The entire 24th Division gathered to make a final stand around Taejon, holding a line along the Kum River to the east of the city. Hampered by lack of communication, equipment and shortage of heavy weapons to match KPA firepower, the American forces being outnumbered, ill-equipped and untrained were pushed back from the river bank after several days before fighting an intense urban battle to defend the city. After a fierce three-day struggle, the Americans withdrew.
Although they could not hold the city, the 24th Infantry Division achieved a strategic advantage by delaying the North Koreans, providing time for other American divisions to establish a defensive perimeter around Pusan further south.

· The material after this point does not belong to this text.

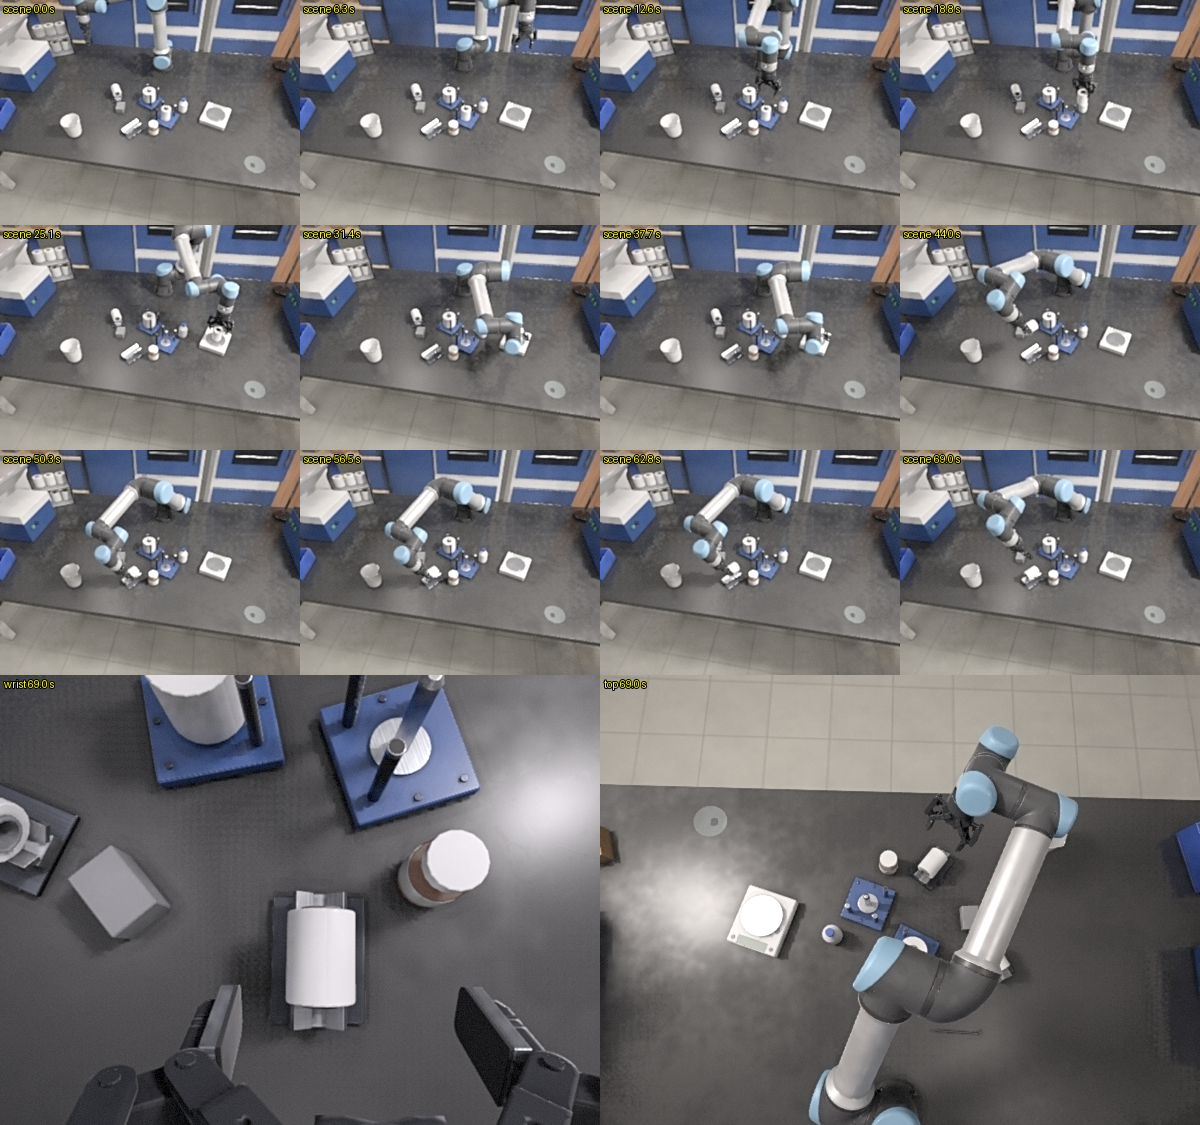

The delay imposed at Taejon probably prevented an American rout during the subsequent Battle of the Pusan Perimeter. During the action the KPA captured Major General William F. Dean, the commander of the 24th Infantry Division, and highest ranking American prisoner during the Korean War.


Major General Dean distinguished himself by conspicuous gallantry and intrepidity at the repeated risk of his life above and beyond the call of duty. In command of a unit suddenly relieved from occupation duties in Japan
and as yet untried in combat, faced with a ruthless and determined enemy, highly trained and overwhelmingly superior in numbers, he felt it his duty to take action which to a man of his military experience and knowledge was clearly apt to result in his death. He personally and alone attacked an enemy tank while armed only with a hand grenade. He also directed the fire of his tanks from an exposed position with neither cover nor concealment while under observed artillery and small-arm fire. When the town of Tejon was finally overrun he refused to insure his own safety by leaving with the leading elements but remained behind organizing his retreating forces, directing stragglers, and was last seen assisting the wounded to a place of safety. These actions indicate that Maj. Gen. Dean felt it necessary to sustain the courage and resolution of his troops by examples of excessive gallantry committed always at the threatened portions of his front lines. The magnificent response of his unit to this willing and cheerful sacrifice, made with full knowledge of its certain cost, is history. The success of this phase of the campaign is in large measure due to Major General Dean's heroic leadership, courageous and loyal devotion to his men, and his complete disregard for personal safety.

"If the story of my Korean experience is worth telling, the value lies in its oddity, not in anything brilliant or heroic.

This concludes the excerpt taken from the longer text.